Разочарованное лицо больного выразило сдержанную иронию. Он ждал пространного, обстоятельного рецепта, внушающего уважение и щедрость. Трава гречавка! Черт бы побрал этого доктора!
— Я выздоровею? — спросил Грингмат.
— Выздоровеете, — уверенно солгал доктор. — А бумажку возьмите с собой. — И он протянул купцу брошенную на письменный стол крупную, слежавшуюся в бумажнике, ассигнацию. Больной нерешительно взял деньги и пристально посмотрел на доктора. Но доктор спокойно блестел очками, и было очевидно, что настаивать невозможно.
— Хорошо, — в раздумье произнес Грингмат, — но почему вы прописали мне только эту траву?
— Чтобы как-нибудь удовлетворить вас, — раздраженно сказал доктор. — Чахотка в той стадии, как у вас, лекарствами не излечивается. Режим и воздух — единственные лекарства. Но вы битый час мучили меня требованиями что-нибудь прописать — получите!
— Гречавка? — робко спросил купец.
— Да, гречавка… запомните. До свидания. Будьте здоровы! — Доктор посмотрел на удаляющуюся искривленную спину и мысленно произнес: «Протянет… с месяц».
II
Два человека расстались, и бесшумное колесо времени уничтожило в памяти доктора всякие следы визита купца Грингмата. Прошел год. Доктор переменил резиденцию и уехал в один из южных городов Франции.
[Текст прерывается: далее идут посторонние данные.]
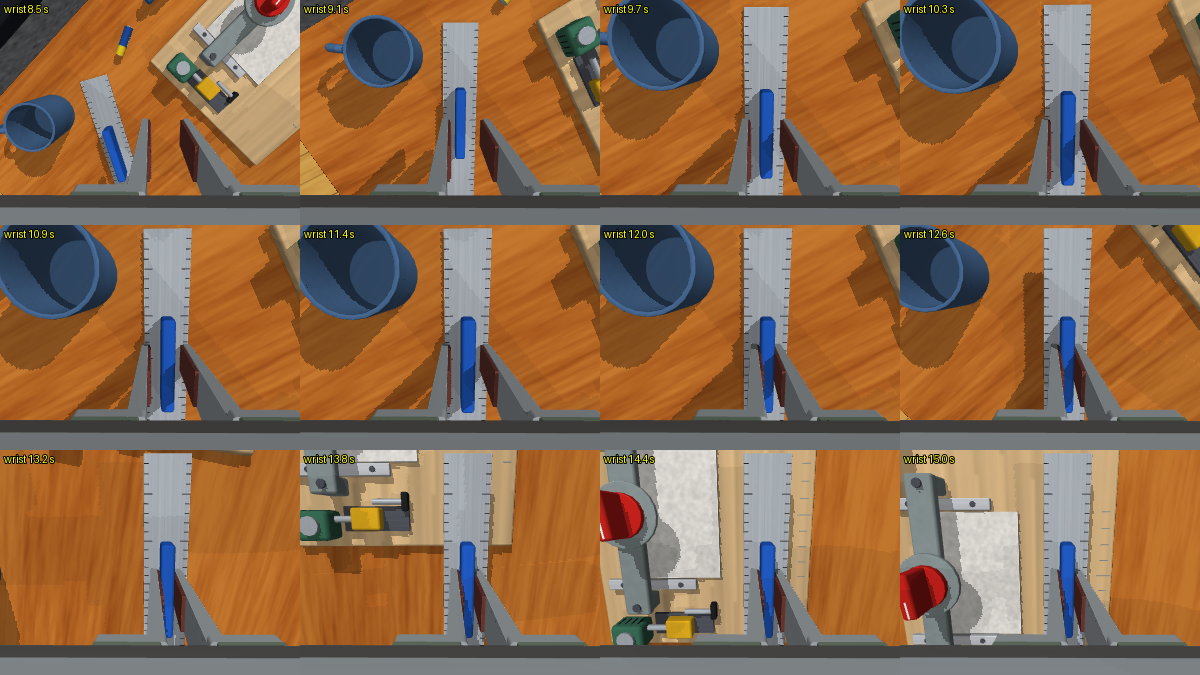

Ему приходилось теперь возиться с апоплексическими провинциальными дамами, отставными сержантами, патерами, мнительными, как женщины, и скупыми, как Гарпагоны, с дюжими фермерами с оливковой кожей и тысячами застарелых недугов. По-прежнему он излечивал и советовал, ездил и писал рецепты. И все это было медицинскими буднями, оканчивавшимися потрясающей драмой. Был вечер, доктор окончил прием и не спеша сбрасывал полотняный халат. В передней раздался звонок. Вошедший лакей сказал:
— Вас хочет видеть господин Грингмат.
— Больной? — спросил доктор.
— Он говорит, что пришел поблагодарить вас.
— За что?
Лакей не успел ответить, потому что в гостиной раздался голос:
— К вам можно, доктор?
Доктор открыл дверь. Перед ним стоял плотный, смеющийся, загорелый человек и дружески протягивал руку.
— Вы не узнаете меня?
— Нет, — коротко сказал доктор. — Вы Грингмат?
— Да. Неужели не помните?
Доктор потер лоб. Что-то знакомое всплывало в его сознании и, не успев разгореться, гасло.
— Пройдите в кабинет, — сказал он.
Они подошли к докторскому столу, и Грингмат сел. Сел и доктор.
— Спасибо, огромнейшее спасибо, — сказал купец. — Вы меня спасли, а ведь я умирал. Помните — год назад?
— Год назад, — задумчиво произнес доктор. — А не можете ли сказать точно, когда это было?
— Первого июля. Этот день отмечен у меня в календаре крупными буквами. Я пил гречавку.
— Постойте, — сказал доктор, и очки его заблестели ярче обыкновенного. — Сию минуту. — Он взял книгу записи пациентов, раскрыл ее и несколько минут водил вздрагивающим указательным пальцем по черным линейкам. И ему бросилась в глаза коротенькая отметка: «Грингмат, 44 лет, чахотка. Безнадежен».